What causes the framing of these pleasures, worries, frustrations to be so endearing for the spectator is the fact that the adult spectator, riddled by his own joys and struggles, cannot but consider the children’s psyche as being mundane – from the perspective of adult’s ‘reality’, the reality of the child seems deceptively trivial.  

The evocation of the supposed triviality of children’s psyche is masterfully utilized by Mipo O to confront the spectator, who is suddenly forced into the position of the flustered teacher, with the fact that children can transcend the mundanity of their ‘selfish’ psyche to establish a form of social consciousness (Psycho-note 1). However, at a deeper level, Miyake’s angry speech signals the often-ignored truth that the child’s signifier, wherever it balances itself on the see-saw where narcissism and social consciousness play, must be taken seriously – their psyche cannot be trivialized.   

How Dare You (2025) by Mipo O

It is, in our view, this truth that How Dare You? is all about – the true How dare you is addressed to the parental Other that refuses to listen. Mipo O brings the dynamic between child and parent, in focus for the first time by framing certain interactions between Yuichi’s mother, convincingly portrayed by Yu Aoi, and her husband (-). These interactions do no only echo the difficulties inherent to parenting, but also shows that divergent perspectives on parenting can cause relational tensions. These moments show that, for the parent, making space for one’s child’s subjectivity goes hand in hand with wielding the signifier right – adjusted to peculiarity of the child as subject – as to facilitate the coming-into-being of one’s child. In the finale – a sequence where the drama reaches its high, Mipo O sharpens the focus on the question of parenting by contrasting different parental styles, different approaches to one’s child’s signifiers (Narra-note 1).  

While How Dare You? explores parental dynamics and the way such dynamics impact the subjectivity of their children, the emphasis on environmental issues does confront the spectator with his complacency, his reluctance to change, and his impossibility to see the impact of one’s own consumption on the environment. We, who are imprisoned within the logic of capitalism, neoliberalism, and consumerism, often demand change based on knowing the facts, but are unable to accept being forced to change – Do not touch my enjoyment (e.g. my car, my steak, … etc.)!
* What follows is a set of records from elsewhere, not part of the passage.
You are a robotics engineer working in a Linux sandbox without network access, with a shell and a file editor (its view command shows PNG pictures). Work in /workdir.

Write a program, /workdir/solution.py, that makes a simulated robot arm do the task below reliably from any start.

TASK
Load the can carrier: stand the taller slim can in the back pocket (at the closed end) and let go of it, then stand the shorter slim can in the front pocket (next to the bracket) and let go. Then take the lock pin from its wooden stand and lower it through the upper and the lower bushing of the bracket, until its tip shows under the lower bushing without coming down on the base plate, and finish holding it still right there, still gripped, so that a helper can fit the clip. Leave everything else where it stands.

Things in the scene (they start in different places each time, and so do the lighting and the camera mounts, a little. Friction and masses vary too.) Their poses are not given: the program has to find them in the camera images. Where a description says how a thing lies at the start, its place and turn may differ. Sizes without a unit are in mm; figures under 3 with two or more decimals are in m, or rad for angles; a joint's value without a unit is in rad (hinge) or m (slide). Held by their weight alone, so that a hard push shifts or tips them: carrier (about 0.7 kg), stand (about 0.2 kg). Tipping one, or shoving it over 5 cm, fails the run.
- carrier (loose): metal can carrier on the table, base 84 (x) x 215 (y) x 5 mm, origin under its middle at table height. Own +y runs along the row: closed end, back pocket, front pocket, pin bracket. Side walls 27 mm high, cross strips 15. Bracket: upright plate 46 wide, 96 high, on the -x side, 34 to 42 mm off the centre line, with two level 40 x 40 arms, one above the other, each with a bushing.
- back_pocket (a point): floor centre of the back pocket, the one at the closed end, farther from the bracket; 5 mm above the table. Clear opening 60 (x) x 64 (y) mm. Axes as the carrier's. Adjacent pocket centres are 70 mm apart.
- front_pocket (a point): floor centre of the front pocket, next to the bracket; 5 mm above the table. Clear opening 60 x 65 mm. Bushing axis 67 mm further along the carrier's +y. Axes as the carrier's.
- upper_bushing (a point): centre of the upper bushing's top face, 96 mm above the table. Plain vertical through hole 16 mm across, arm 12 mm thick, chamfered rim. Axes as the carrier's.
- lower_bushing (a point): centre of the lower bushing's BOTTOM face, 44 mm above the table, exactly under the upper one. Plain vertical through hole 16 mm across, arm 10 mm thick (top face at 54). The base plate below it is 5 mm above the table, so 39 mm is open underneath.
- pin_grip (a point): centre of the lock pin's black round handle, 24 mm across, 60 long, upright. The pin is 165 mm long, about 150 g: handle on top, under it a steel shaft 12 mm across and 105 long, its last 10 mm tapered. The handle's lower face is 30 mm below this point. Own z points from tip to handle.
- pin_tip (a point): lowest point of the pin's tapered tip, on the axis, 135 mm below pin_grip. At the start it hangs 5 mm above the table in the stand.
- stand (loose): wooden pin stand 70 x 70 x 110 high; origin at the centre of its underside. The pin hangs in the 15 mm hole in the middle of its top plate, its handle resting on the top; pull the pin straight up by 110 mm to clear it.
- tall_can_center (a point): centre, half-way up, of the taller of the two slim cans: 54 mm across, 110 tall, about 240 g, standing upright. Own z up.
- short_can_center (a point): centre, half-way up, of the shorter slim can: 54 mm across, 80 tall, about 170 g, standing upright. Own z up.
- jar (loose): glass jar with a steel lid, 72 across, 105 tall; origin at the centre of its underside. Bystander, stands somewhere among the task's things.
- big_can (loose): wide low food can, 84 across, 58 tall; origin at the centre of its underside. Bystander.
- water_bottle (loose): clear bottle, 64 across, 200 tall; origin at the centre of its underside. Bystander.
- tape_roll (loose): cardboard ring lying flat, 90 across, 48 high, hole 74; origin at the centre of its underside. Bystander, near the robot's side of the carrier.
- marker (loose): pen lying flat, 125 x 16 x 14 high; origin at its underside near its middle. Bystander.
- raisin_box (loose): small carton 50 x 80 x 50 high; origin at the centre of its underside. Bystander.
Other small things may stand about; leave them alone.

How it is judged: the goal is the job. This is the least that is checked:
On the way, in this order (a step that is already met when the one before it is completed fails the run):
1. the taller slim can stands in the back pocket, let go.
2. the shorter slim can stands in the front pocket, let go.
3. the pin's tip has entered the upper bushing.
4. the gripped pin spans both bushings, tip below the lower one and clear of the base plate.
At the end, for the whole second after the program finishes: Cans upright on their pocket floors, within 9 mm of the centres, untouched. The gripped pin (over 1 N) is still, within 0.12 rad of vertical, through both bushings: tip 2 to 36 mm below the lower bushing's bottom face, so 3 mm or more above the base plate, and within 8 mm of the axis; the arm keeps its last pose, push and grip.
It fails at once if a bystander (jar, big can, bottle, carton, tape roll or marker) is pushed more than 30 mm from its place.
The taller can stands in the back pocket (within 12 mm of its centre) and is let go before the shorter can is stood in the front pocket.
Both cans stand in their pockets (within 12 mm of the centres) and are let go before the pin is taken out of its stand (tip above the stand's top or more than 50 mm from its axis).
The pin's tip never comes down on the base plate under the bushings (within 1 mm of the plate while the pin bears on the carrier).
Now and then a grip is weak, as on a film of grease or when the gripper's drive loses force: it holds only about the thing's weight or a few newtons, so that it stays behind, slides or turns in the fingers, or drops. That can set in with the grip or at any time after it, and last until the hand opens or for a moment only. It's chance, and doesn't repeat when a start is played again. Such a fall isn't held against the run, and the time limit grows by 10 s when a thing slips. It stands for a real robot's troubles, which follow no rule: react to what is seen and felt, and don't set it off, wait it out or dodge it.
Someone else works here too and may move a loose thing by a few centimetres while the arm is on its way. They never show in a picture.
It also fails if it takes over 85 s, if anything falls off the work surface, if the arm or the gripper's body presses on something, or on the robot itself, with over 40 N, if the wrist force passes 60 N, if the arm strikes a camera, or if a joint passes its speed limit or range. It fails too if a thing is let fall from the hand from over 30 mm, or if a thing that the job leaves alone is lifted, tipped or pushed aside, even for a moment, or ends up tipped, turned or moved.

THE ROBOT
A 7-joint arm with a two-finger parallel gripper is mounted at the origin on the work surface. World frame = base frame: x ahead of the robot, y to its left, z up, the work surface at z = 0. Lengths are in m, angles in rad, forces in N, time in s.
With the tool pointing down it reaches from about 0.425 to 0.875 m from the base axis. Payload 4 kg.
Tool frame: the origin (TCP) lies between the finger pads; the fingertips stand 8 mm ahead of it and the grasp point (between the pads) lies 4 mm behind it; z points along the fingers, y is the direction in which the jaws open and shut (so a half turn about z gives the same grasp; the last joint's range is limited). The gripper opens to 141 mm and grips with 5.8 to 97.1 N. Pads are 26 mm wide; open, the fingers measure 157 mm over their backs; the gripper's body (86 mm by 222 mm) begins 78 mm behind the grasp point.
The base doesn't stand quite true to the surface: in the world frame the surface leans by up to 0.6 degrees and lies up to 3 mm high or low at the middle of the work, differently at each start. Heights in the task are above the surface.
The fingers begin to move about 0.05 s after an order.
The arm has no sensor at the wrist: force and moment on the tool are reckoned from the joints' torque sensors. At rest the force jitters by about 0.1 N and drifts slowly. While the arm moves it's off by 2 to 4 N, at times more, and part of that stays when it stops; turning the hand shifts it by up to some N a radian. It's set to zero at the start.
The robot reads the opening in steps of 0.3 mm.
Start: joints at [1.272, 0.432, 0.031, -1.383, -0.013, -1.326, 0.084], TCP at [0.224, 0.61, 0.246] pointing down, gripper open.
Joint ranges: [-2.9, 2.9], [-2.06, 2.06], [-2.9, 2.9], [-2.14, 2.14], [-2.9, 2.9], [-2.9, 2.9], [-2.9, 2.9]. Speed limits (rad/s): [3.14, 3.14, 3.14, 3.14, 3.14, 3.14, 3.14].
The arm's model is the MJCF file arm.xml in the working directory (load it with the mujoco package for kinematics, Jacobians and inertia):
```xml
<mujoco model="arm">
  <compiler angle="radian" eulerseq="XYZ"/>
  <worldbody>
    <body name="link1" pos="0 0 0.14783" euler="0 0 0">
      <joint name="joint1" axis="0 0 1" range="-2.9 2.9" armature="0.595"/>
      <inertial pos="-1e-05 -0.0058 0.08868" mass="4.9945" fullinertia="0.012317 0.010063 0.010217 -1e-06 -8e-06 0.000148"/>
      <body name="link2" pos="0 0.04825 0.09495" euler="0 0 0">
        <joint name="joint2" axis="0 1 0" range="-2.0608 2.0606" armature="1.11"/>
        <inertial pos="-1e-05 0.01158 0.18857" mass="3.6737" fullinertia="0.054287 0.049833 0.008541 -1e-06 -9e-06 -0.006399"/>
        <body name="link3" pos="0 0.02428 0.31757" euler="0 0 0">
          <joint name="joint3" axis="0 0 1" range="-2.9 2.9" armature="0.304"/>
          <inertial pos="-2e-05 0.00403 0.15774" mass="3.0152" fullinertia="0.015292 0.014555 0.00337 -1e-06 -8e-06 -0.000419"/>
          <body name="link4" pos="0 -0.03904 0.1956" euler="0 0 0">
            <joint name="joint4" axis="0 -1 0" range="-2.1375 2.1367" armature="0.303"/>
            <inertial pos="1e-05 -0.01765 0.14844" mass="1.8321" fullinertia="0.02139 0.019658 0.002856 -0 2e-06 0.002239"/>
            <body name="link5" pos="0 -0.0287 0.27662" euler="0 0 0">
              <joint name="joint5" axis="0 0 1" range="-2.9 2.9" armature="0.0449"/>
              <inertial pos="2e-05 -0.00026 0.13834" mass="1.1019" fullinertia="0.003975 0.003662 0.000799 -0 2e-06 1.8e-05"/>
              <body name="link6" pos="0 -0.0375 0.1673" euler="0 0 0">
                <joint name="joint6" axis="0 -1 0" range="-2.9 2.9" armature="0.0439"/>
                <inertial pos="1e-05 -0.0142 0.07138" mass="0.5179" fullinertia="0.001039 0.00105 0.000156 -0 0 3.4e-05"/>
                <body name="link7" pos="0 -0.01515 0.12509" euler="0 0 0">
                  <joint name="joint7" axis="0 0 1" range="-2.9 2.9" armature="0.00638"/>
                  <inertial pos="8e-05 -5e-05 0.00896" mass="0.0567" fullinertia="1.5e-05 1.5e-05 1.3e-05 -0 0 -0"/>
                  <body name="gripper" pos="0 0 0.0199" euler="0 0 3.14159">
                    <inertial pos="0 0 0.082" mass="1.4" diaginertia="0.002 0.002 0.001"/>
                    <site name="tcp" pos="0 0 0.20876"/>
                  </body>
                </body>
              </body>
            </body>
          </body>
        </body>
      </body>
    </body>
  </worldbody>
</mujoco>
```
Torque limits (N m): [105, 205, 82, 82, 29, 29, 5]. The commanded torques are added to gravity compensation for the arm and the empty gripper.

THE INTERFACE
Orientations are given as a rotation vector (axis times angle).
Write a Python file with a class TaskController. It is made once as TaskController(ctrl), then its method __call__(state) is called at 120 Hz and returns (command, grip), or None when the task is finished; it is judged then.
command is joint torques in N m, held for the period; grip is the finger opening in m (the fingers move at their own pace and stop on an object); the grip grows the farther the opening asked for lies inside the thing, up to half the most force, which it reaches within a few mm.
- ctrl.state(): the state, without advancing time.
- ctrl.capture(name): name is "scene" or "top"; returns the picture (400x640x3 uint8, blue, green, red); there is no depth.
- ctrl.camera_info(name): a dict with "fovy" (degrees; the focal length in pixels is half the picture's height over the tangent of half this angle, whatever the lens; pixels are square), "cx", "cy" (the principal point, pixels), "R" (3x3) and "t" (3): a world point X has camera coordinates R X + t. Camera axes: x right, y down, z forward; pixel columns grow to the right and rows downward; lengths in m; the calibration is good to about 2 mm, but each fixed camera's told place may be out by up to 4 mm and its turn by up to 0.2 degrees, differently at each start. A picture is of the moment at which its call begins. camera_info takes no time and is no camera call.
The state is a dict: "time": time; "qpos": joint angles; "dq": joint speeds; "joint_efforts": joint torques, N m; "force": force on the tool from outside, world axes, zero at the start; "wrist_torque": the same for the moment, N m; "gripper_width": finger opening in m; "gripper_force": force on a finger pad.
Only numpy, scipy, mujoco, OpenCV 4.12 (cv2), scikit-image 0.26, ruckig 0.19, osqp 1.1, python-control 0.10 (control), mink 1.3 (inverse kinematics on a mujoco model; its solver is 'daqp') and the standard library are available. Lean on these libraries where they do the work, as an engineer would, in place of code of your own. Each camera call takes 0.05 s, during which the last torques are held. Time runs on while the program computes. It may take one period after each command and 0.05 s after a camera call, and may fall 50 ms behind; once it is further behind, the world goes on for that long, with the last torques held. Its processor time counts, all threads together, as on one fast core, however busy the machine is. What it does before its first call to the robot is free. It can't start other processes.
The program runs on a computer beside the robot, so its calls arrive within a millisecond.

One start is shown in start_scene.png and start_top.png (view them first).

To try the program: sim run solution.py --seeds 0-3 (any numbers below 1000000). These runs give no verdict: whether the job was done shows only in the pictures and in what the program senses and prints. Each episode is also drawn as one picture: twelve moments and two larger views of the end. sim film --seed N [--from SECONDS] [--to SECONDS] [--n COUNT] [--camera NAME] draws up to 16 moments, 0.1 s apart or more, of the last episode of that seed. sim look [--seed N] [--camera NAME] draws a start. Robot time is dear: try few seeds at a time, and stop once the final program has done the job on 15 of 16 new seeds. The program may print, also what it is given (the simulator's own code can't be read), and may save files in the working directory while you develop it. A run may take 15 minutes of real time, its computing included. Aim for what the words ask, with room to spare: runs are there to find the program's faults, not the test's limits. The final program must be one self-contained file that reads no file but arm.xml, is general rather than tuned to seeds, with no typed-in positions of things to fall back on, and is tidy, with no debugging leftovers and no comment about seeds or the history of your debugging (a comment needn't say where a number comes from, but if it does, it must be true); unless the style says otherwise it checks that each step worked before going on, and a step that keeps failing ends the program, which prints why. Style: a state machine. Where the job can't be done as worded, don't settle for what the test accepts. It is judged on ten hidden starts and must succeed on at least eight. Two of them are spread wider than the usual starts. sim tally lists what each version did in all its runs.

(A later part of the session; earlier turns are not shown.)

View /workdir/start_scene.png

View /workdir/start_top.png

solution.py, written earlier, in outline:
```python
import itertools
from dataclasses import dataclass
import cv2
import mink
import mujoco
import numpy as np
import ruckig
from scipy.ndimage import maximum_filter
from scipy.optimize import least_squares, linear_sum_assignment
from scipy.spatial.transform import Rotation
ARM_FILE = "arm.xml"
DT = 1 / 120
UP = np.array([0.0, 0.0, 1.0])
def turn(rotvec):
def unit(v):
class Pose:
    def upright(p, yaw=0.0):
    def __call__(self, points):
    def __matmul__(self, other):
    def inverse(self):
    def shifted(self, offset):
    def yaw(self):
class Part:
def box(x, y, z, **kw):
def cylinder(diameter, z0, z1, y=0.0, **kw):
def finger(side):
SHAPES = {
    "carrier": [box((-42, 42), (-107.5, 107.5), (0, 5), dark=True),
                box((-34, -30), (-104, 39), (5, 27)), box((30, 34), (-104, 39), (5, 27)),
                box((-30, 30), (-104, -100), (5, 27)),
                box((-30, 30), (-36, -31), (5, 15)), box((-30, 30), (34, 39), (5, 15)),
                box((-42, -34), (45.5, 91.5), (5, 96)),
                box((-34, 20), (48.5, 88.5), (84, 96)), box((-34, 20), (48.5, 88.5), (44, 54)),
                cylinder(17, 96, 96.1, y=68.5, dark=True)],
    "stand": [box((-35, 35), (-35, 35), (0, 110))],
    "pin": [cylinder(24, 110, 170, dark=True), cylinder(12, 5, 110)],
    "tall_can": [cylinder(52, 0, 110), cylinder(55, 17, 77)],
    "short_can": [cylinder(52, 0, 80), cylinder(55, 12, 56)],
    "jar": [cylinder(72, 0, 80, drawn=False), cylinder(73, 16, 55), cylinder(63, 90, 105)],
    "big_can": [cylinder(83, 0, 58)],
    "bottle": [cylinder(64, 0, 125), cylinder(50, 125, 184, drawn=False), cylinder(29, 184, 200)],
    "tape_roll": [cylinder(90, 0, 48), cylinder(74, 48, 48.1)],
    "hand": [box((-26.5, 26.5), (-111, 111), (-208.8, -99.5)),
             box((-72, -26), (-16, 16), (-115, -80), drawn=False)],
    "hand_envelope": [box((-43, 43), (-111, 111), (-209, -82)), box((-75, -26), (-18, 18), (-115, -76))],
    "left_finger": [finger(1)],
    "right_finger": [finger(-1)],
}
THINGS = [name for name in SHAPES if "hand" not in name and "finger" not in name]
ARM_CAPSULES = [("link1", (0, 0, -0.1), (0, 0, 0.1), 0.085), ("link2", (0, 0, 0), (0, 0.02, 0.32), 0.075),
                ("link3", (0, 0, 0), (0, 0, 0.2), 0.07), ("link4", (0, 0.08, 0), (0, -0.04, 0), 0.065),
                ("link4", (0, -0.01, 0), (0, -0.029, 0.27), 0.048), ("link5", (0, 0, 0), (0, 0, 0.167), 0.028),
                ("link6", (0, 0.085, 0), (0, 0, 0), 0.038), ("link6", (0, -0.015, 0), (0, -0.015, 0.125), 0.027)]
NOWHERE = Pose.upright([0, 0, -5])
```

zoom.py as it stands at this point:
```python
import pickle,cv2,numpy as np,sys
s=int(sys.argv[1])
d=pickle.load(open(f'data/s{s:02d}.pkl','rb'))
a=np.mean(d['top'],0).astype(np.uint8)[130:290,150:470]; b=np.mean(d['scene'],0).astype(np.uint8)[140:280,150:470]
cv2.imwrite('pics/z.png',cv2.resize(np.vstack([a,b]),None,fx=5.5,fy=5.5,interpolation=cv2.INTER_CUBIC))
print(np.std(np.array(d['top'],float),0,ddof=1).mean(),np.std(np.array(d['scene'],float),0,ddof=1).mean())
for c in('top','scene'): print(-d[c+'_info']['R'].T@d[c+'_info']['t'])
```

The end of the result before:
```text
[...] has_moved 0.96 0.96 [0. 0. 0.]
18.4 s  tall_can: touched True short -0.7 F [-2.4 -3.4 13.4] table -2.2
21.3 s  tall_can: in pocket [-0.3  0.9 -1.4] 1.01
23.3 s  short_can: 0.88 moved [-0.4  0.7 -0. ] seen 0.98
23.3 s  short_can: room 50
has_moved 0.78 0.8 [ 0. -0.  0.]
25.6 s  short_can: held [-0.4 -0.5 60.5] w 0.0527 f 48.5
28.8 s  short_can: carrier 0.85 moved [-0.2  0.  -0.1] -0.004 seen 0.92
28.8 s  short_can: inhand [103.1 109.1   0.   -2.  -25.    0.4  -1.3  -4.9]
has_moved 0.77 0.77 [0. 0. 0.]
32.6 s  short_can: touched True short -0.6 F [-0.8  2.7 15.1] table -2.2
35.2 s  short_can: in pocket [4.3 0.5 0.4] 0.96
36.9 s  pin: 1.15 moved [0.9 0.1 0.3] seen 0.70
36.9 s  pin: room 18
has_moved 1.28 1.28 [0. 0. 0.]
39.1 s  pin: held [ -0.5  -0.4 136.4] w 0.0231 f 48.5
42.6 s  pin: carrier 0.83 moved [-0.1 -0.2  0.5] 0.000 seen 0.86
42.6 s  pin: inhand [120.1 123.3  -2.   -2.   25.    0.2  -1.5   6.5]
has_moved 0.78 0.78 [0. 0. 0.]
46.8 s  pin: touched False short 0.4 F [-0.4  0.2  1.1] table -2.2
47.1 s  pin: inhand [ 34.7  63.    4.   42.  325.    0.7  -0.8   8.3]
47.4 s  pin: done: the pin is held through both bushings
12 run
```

While the composition of How Dare You? is not without any stylistic flair (e.g. long tracking takes, the arc shot, …etc.), Mipo O relies heavily on cruder dynamism to bring her heartwarming narrative to live. The benefit of such stylistic choice lies in the that, by echoing the style of documentaries, she can visually support the performances of her young cast and enhance the naturalness of their interactions (Cine-note 1).

How Dare You (2025) by Mipo O

The musical decorations, on the other hand, ensures that the endearing light-heartedness of the interactions between the children continually stand out. In fact, one could even argue that the music offers the spectator a reminder of the fact that, at such a young age, conflicts and tensions have a fleeting character and that the signifiers they wield are marked by a certain bluntness.

How Dare You? has many endearing moments that will touch the spectator, but the beating heart of the narrative lies in its refined exploration of different parental styles and the effects they sort on the child’s coming-into-being. With her narrative, Mipo O delivers one of the most convincing arguments to parents to create space for the subjectivity of their child and to take their signifiers – their pleasures, pressures, worries, fights, and frustrations – seriously.  

Notes

Psycho-note 1: With her narrative, Mipo O shows that a subject’s fixation on a social topic is ever a response to the Other, as represented by a parental figure.

Narra-note 1: The finale also shows that parents do not always see the effect of their signifiers on the subjectivity of their child.

Cine-note 1: The use of jump-cuts allows Mipo O to concatenate brief fragments of children’s acts and signifiers – fleeting glances at the diverse personalities of children – andsketch out the atmosphere of given space, e.g. the classroom, the park, … etc.